Алкиноя сунула горшок на лавку и встала, стараясь приосаниться. Выпятила пышную грудь, обтирая руку о бок хитона. Другой схватилась за спасительную подвеску.
– Откроешь рот, я призову смерть на сына и мужа твоих! Иди прочь!
Мать прошла к двери, шевеля губами и прижимая руки к груди. Выскочила в коридор, и, переводя дыхание, торопливо побежала к спальне Перикла, утишая лихорадочно скачущие мысли. За ними, мелкими и невнятными, вставал, смеясь над ней, немыслимый черный ужас, что сейчас свернулся в животе ее дочери и представлялся ей, Канарии, жирным червяком, чья плоть была напитана ее собственными безумными удовольствиями и жадностью к запретным вещам.
Проскальзывая мимо темных арок, она шептала имена богов и тут же смолкала, пугливо оглядываясь. Перебирая босыми ногами, взбежала к двери спальни, где дремлющий раб вскочил и низко поклонился хозяйке, которая снова бродит ночами, внезапно появляясь ниоткуда.

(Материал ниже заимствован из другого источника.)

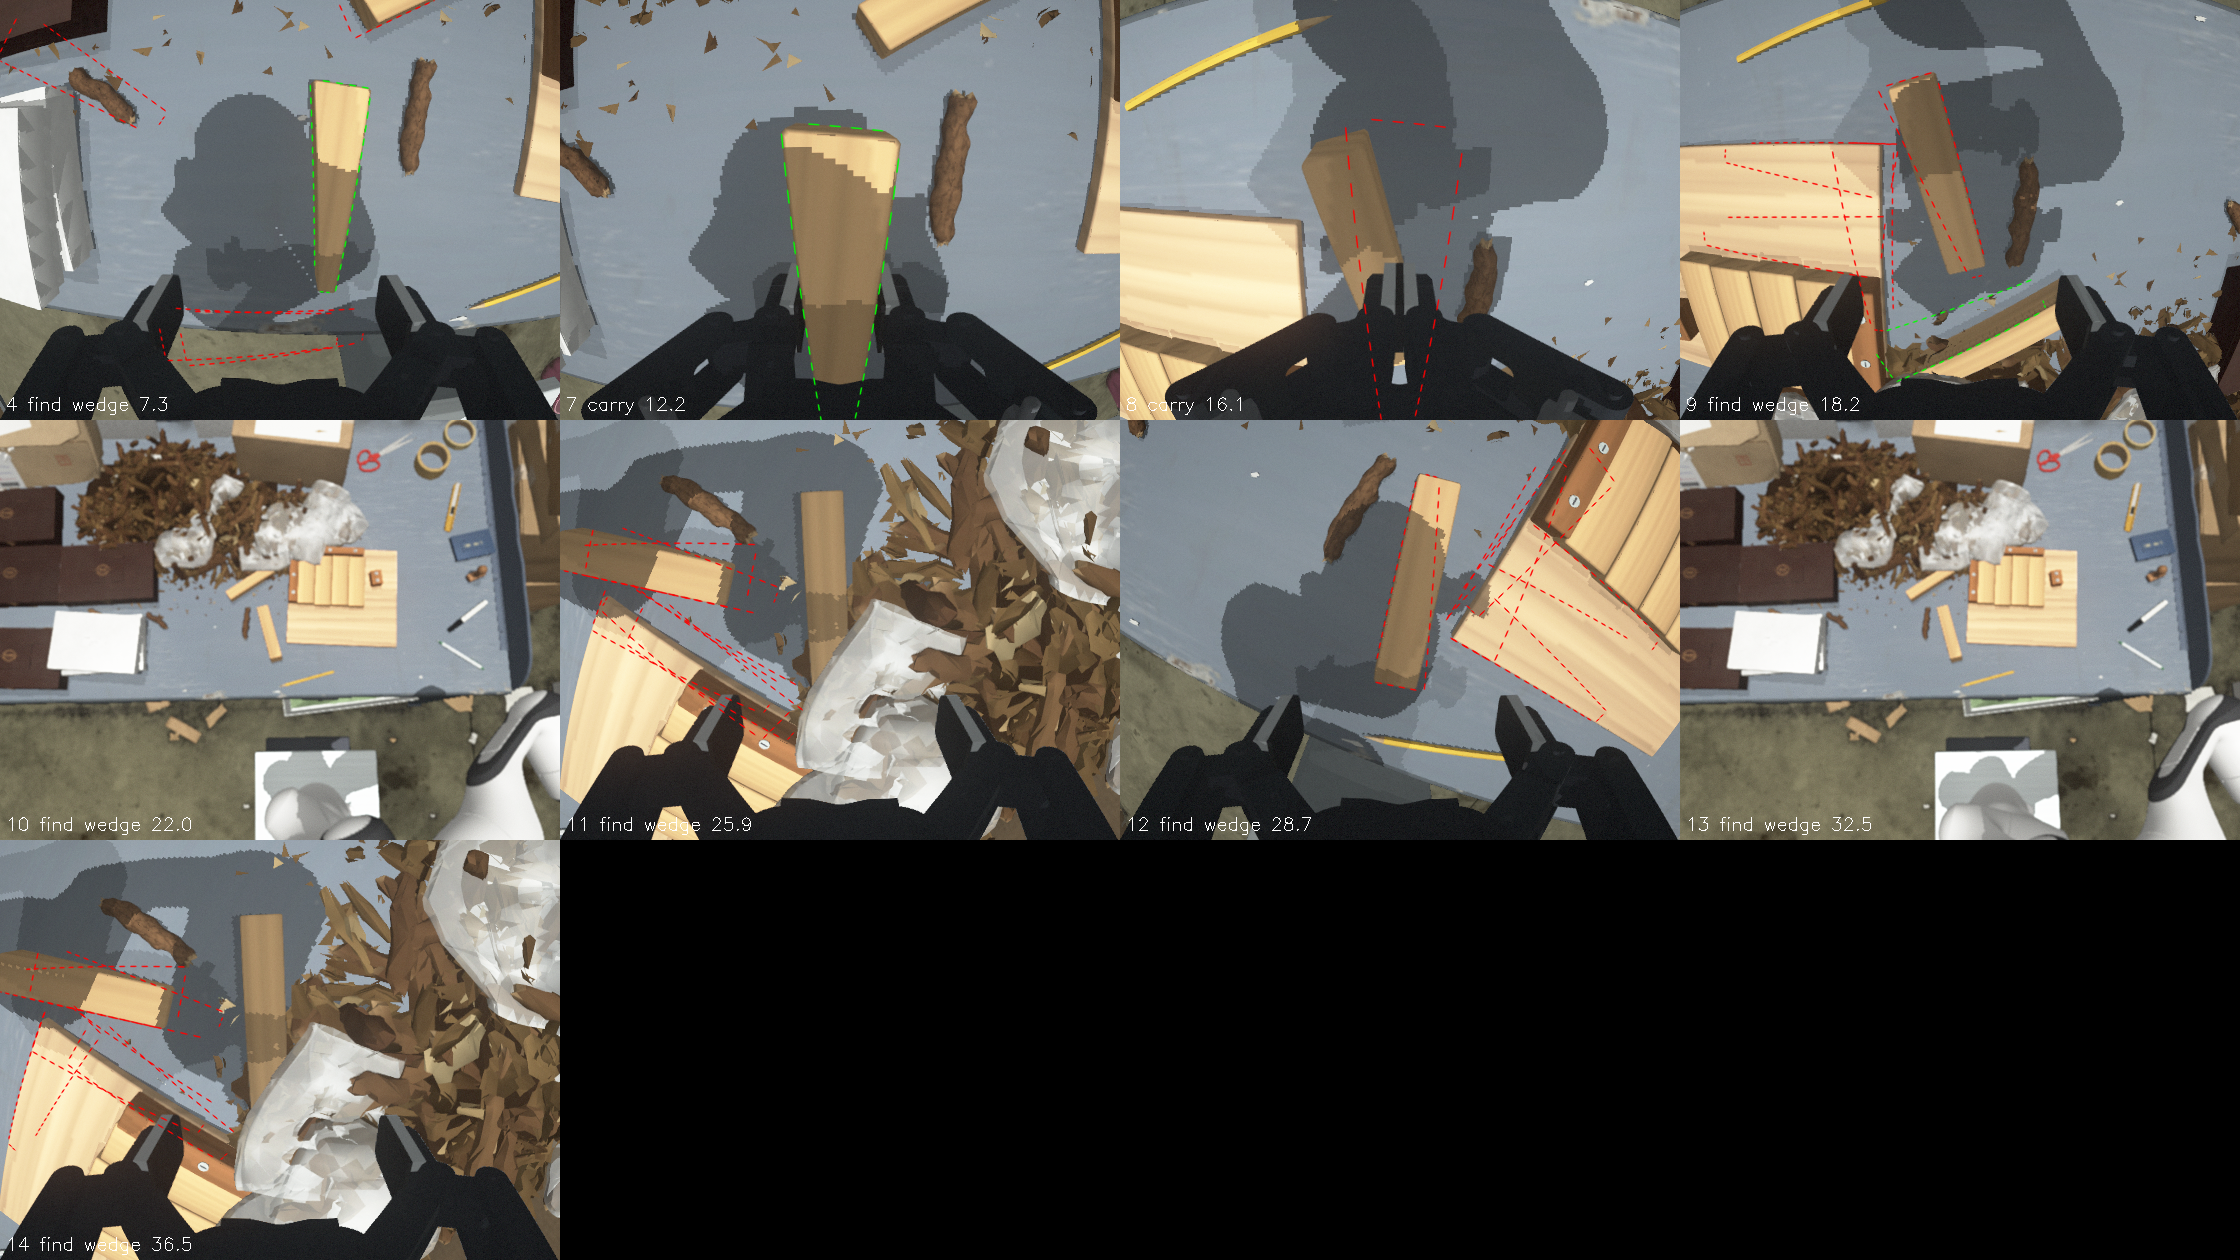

В сумраке, освещенном крошечным огоньком светильника, Канария медленно пошла к постели, окликая храпящего Перикла:
– Ты спишь, мой муж? Проснись, мне нужно говорить с тобой. О новых рабах.
Алкиноя вышла из материнских покоев и зевнула. Все идет хорошо. Завтра мать целый день проведет в делах, поддерживая большое хозяйство. Ее нельзя потерять, все тут лежит на плечах Канарии. А Перикл если помрет, нестрашно. Теопатр пока поболеет, так легче командовать матерью.
Она вышла в ночной сад, накинула на голову край тонкого шерстяного плаща. Узкая луна лила с неба маленький свет, деревья громоздились черными купами. Из-за колонн, окружающих перистиль, выползал сладкий запах ночных цветов, и Алкиноя устремилась туда, торопясь к буйно разросшемуся дурману, что клонил огромные белые колокольцы шестигранных цветков. По пути не забывала хозяйски оглядывать высокие белые стены, колонны и башенки на стене, ограждающей дом и сад.
Посланец родится в хорошем месте. Тут будет основано новое гнездо. И ей, матери первого вечноживущего сына, тоже будет позволено жить долго, всегда оставаясь молодой. Она отдала свое чрево и черная Кварати обещала – все, чего захочется ей для сладости, всегда будет исполняться.